Pakaian dalam Fleur du Mal telah dikenakan sebagai pakaian luar oleh para selebriti termasuk Anne Hathaway, Sienna Miller, dan Kendall Jenner.
Merek ini menjadi terkenal sebab bra berbahan satin dan renda Prancis, gaun slip dan bodysuit ramping, serta pakaian tenang.

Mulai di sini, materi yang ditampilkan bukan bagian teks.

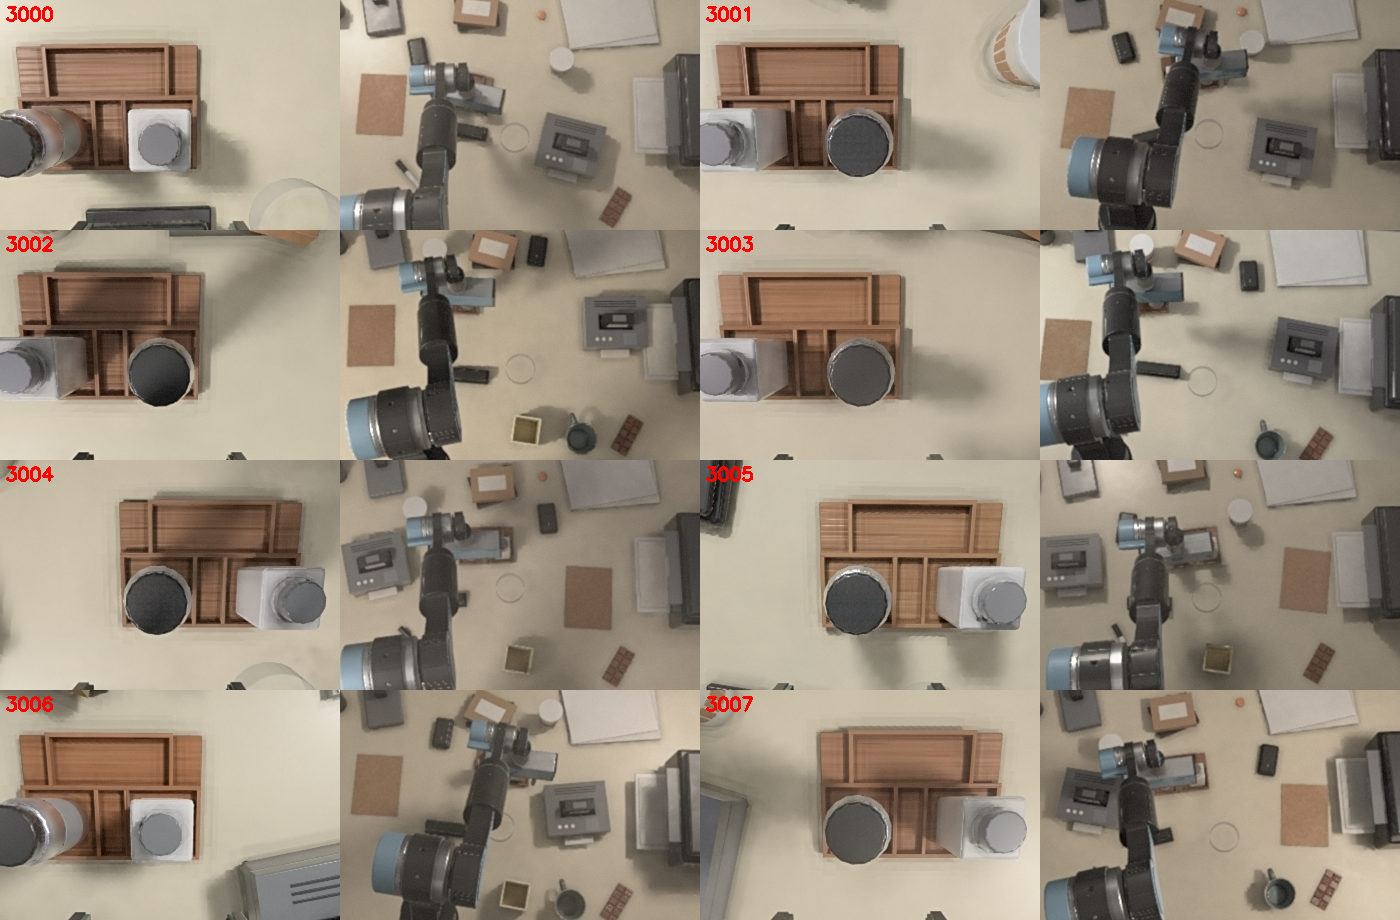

Tetapi, di balik renda, terdapat tantangan untuk menjaga lini mode tetap ramai dan relevan dalam industri tempat ribuan perusahaan hidup dan mati berdasarkan tren paling kekinian. CEO Jennifer Zuccarini telah berhasil melakukannya semasa lebih dari satu dekade.
Membuat lini mode pada tahun 2024, ungkapnya, bukan sekadar “membangun dan mengedit … Melainkan benar-benar menciptakan pengalaman emosional penuh yang dimiliki seseorang terhadap merek tersebut.”
Itulah sebabnya Zuccarini, yang memulai Fleur du Mal pada tahun 2012, mengorbitkan Instagram perusahaan sebelum mengorbitkan produk itu sendiri.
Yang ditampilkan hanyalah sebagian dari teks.